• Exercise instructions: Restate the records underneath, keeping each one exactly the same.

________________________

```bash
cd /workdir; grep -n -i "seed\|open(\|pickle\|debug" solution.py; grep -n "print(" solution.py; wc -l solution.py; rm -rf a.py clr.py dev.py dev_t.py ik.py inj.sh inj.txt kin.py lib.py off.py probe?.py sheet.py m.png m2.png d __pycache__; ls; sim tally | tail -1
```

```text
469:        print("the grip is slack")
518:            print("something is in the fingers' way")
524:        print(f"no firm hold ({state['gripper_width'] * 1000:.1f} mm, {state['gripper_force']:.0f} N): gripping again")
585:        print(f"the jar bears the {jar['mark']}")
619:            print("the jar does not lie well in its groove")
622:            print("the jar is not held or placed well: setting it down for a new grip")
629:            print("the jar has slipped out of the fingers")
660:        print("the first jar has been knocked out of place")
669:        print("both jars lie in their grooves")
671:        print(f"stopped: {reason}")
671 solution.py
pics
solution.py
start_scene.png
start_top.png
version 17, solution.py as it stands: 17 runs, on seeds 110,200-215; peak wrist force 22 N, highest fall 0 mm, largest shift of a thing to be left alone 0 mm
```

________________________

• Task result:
```bash
cd /workdir; grep -n -i "seed\|open(\|pickle\|debug" solution.py; grep -n "print(" solution.py; wc -l solution.py; rm -rf a.py clr.py dev.py dev_t.py ik.py inj.sh inj.txt kin.py lib.py off.py probe?.py sheet.py m.png m2.png d __pycache__; ls; sim tally | tail -1
```

```text
469:        print("the grip is slack")
518:            print("something is in the fingers' way")
524:        print(f"no firm hold ({state['gripper_width'] * 1000:.1f} mm, {state['gripper_force']:.0f} N): gripping again")
585:        print(f"the jar bears the {jar['mark']}")
619:            print("the jar does not lie well in its groove")
622:            print("the jar is not held or placed well: setting it down for a new grip")
629:            print("the jar has slipped out of the fingers")
660:        print("the first jar has been knocked out of place")
669:        print("both jars lie in their grooves")
671:        print(f"stopped: {reason}")
671 solution.py
pics
solution.py
start_scene.png
start_top.png
version 17, solution.py as it stands: 17 runs, on seeds 110,200-215; peak wrist force 22 N, highest fall 0 mm, largest shift of a thing to be left alone 0 mm
```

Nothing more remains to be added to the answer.